ON MOTION FOR CLARIFICATION
Appellant’s Motion for Clarification is hereby granted. We withdraw our opinion *89of June 12, 1992 and substitute the following:
Richard R. Houswerth timely appeals from a final order of dismissal in a replevin action.
Houswerth was previously married to Vicki Yates Neimiec. The parties were divorced by final order of dissolution which incorporated a property settlement agreement. In 1988, Houswerth, while he was in prison, filed a replevin action for his property covered by the settlement agreement. The trial court dismissed the complaint for failure to prosecute. This court affirmed the dismissal.1
In 1991, while still in prison, Houswerth filed a new replevin action. Neimiec filed a motion to dismiss alleging that the complaint failed to state a cause of action, failed to allege when the cause of action accrued, and was res judicata. In his reply, Houswerth admitted that the cause of action arose in October 1984. Appellee then filed a motion for judgment on the pleadings stating that the statute of limitations had run in the case. The trial court, sua sponte, entered a final order of dismissal with prejudice holding that Hous-werth’s claim was barred by the doctrine of res judicata because of the prior dismissal.

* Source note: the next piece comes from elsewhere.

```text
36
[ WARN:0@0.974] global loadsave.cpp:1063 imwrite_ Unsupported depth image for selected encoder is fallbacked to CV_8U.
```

Houswerth asserts that the trial court erred in dismissing with prejudice his re-plevin action on the basis of res judicata when the prior action was dismissed without prejudice for lack of prosecution. We agree.
Res judicata operates as an adjudication on the merits, barring a subsequent action on the same claim. McKibbin v. Fujarek, 385 So.2d 724 (Fla. 4th DCA 1980); Drady v. Hillsborough County Aviation Authority, 193 So.2d 201 (Fla. 2nd DCA 1966), cert. denied, 210 So.2d 223 (Fla.1968). However, a dismissal for failure to prosecute is not a ruling on the merits and therefore cannot be the basis of a subsequent res judicata argument. See Hamilton v. Millnul Associates., 443 So.2d 485 (Fla. 2d DCA 1984); Zukor v. Hill, 84 So.2d 554 (Fla.1956). In the instant case res judicata was not appropriate. Hous-werth’s initial case was dismissed without prejudice for failure to prosecute. This court has previously held in a case in which appellant was a party, that a dismissal for want of prosecution does not prevent appellant from filing suit again if all other legal requirements are met. See Houswerth v. Sheriff's Department, 567 So.2d 476 (Fla. 5th DCA 1990). But this does not end our inquiry.
Neimiec urges that even if the trial court erred in dismissing the case on res judicata grounds, the statute of limitations has run and appellant has no valid cause of action. Here the record reflects that the statute of limitations was not tolled by the first action and it has now run. Hamilton v. Largo Paint & Decorating, Inc., 335 So.2d 623 (Fla. 2nd DCA 1976) (where an action is dismissed for lack of prosecution, the time during which it was pending does not toll the statute of limitations and cannot be deducted from the total elapsed time in computing such statute); Barrentine v. Vulcan Materials Co., 216 So.2d 59 (Fla. 1st DCA 1968).
Although the trial court’s stated reason is in error, his dismissal, based upon this record, is correct and we affirm under the Tipsy Coachman Rule. See Taylor v. Orlando Clinic, 555 So.2d 876 (Fla. 5th DCA 1989), rev. denied, 567 So.2d 435 (Fla.1990).
AFFIRMED.
GOSHORN, C.J., and COBB, J., concur.